Retiring judge takes pride in success stories

By Sam Shawver

Special to the Times

The justice system has undergone some changes since Washington County Common Pleas Judge Ed Lane began his judicial career 30 years ago on the bench at Marietta Municipal Court.

“When I started the state code was nine volumes, now it’s up to 63, but I don’t know that we’re any better off,” he said, gesturing to shelves in his office containing the latest versions of the Ohio Revised Code.

“I’ve been told another 15,000 pages of criminal code is currently being considered,” the judge added.

One change impacting the court system over the last three decades is technology.

“Computerization has been a big change. I do everything on an iPad now,” Lane said. “And I look for the state to eventually go to an all electronic court system.”

Lane, 66, currently a Washington County Common Pleas judge, retires at the end of this month and, between hearings, is spending the final couple of weeks boxing up items from his desk and office adjacent to Courtroom B on the third floor of the county courthouse.

He wants to make the transition for incoming Washington County Common Pleas Judge-elect Mark Kerenyi as smooth as possible.

“When I came here (from the municipal court in 1993), everyone helped me become organized and get used to the daily ‘paper flow,'” Lane said.

He said he hopes Kerenyi will have an equally welcoming experience.

“I’ve been working with Mark, we’ve had several meetings,” Lane said. “I have every confidence in him, and I’m not just saying that.”

A 1968 graduate of Marietta High School, Lane received his Juris Doctorate Degree from Capital University in Columbus in 1977 and began a private attorney practice in the Pioneer City that same year.

He took the bench as judge of the municipal court in 1987.

Lane said seeing offenders able to turn their lives around have been the most satisfying moments of his career.

“A judge sees a lot of failures, and it’s not often that you get to see someone who’s turned their life around,” he said. “But I’ve had several people I sentenced to prison who later came back to thank me for helping them. Some I’ve even had breakfast with and consider them my friends.

“Everyone is part of the same creation, and the same humanity, and the point of the judicial system is to get their lives turned around,” Lane added.

He noted there are some hardened criminals who won’t take advantage of the opportunities presented while within the justice system.

But others want to change and may not have had that chance on the outside.

“In the justice setting we see many people who have come from broken homes, or have been abused, or lacked educational opportunities,” Lane said.

“Recently a young man I sentenced to 25 years to life wrote me a letter from prison saying he will now get to do the things he didn’t while growing up, including obtaining an education,” he said.

Lane said judges at every level of the court system are tasked with making the decisions that no one else wants to make, but they must do so within the limitations set by law.

“And there will always be cases that require resolution,” he said. “This is a job you have to work hard at every day.”

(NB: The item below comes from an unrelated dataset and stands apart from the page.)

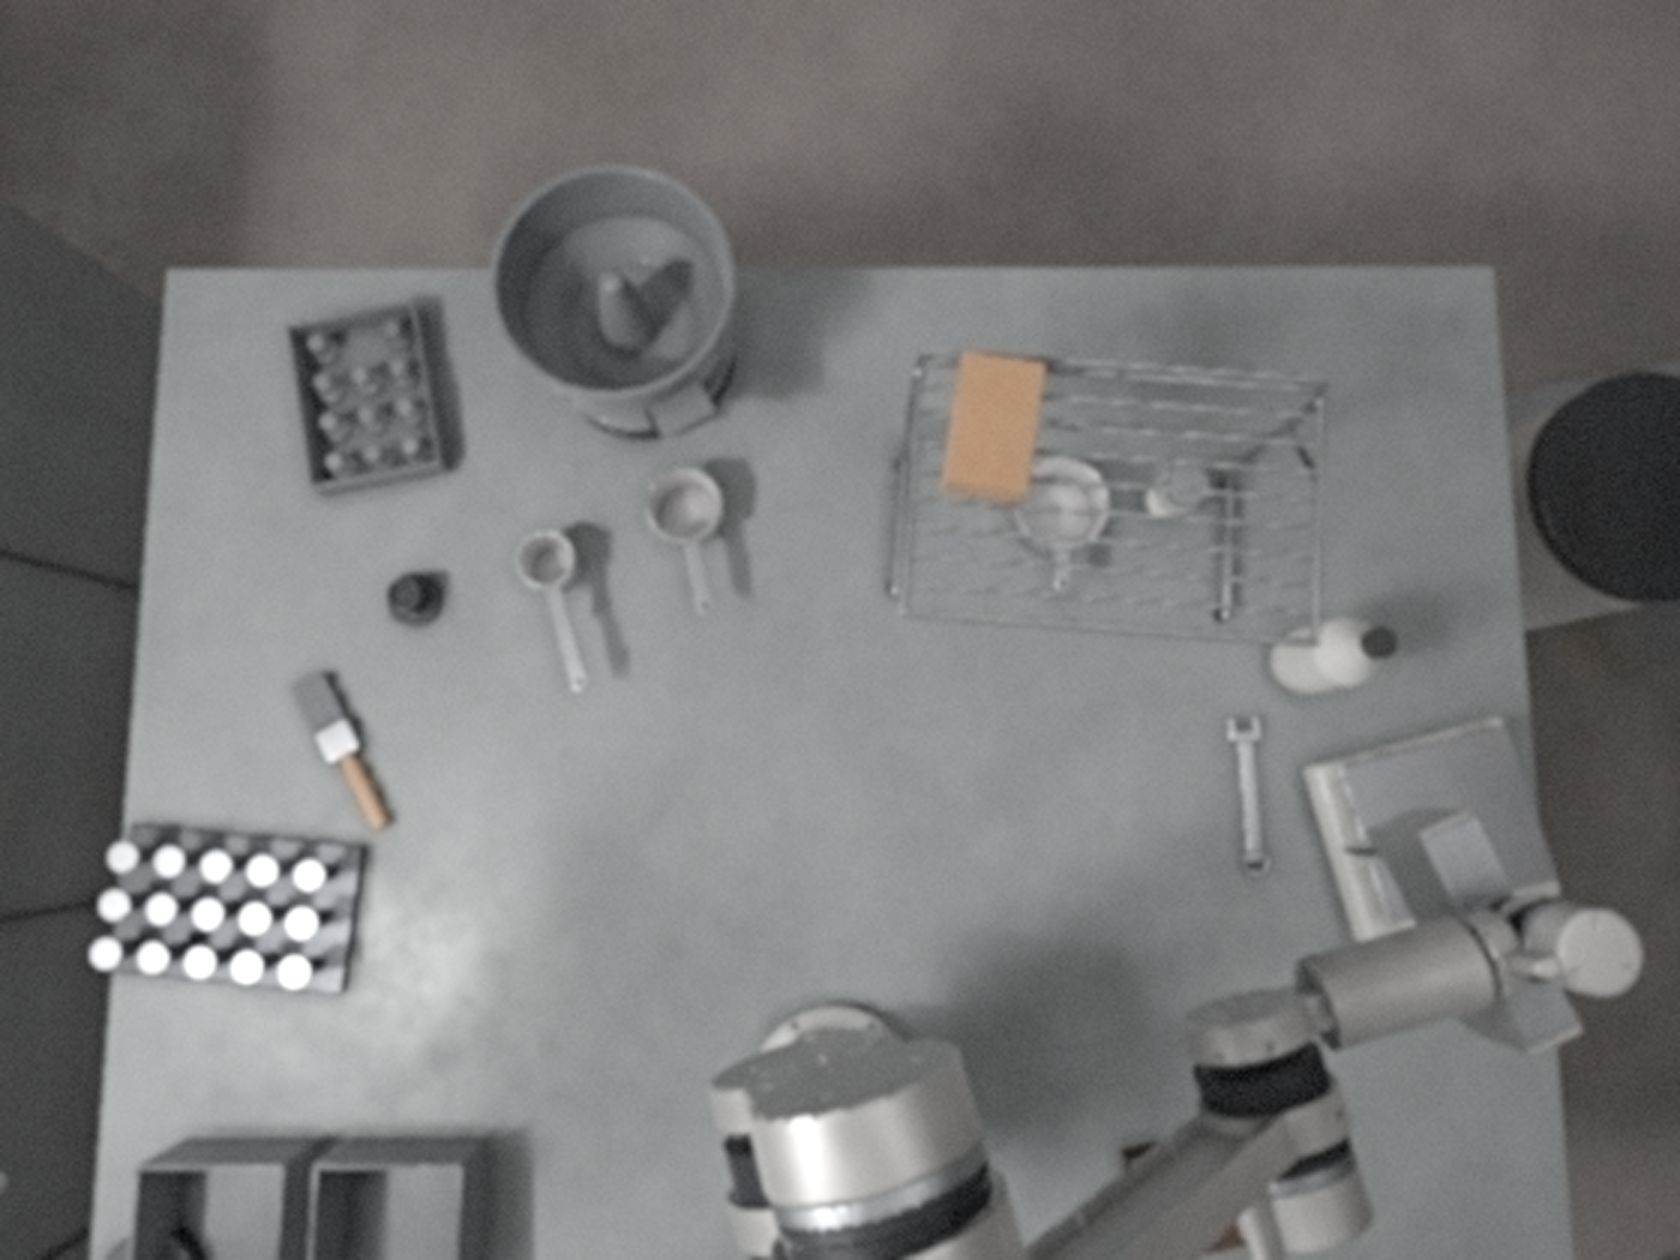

After retirement Lane said he plans to relax for a few months before deciding where to go from here.

He’s not planning to  return to the bench in the future, but hopes to continue some affiliation with associations like the Ohio Judicial Conference.

Don Wilson, bailiff in Lane’s courtroom, said he’s enjoyed serving with the judge.

“It’s been a great 15 years with Judge Lane,” he said. “And we’re looking forward to working with Judge Kerenyi.”

Lane said Kerenyi will keep Wilson and administrative secretary Chris Painter on his staff.

Washington County Prosecutor Kevin Rings said Lane has always been a fair judge.

“In 24 years I’ve done a lot of cases with Judge Lane, and while I haven’t always agreed with him, he always makes decisions with an eye toward being fair to all parties involved,” he said. “He always played it right down the middle.”

Washington County Commissioner David White noted one of Lane’s greatest contributions beyond the courtroom is historic preservation.

“He’s done more than anyone in my memory to preserve the historical records of the courthouse,” he said. “Some of those records even pre-date the statehood of Ohio.”

“We have the county’s first law book in its original binding that was uncovered thanks to Judge Lane,” added Commissioner Ron Feathers.

“And the judge has always been professional in his dealings with the county,” he said.

Lane is leaving a couple of mementos behind, including a large brass “scales of justice,” and a new pendulum clock recently installed at the entrance to the jury deliberation area adjacent to the main courtroom.

The timepiece is a gift from the judge and his wife.

“We purchased the clock and had this saying engraved: ‘As time marches on, our hope is that the citizens of Washington County live in a constitutional democracy that values the rule of the law,'” Lane said.

Judge Lane bio

¯ Graduated from Marietta High School in 1968.

¯ In 1972 graduated with a bachelor of arts degree from Capital University in Columbus.

¯ Received Juris Doctorate Degree from Capital University in 1977.

¯ Began private practice as attorney in Marietta in 1977.

¯ 1987-1992 served as Judge of Marietta Municipal Court.

¯ In 1993 became Washington County Common Pleas judge.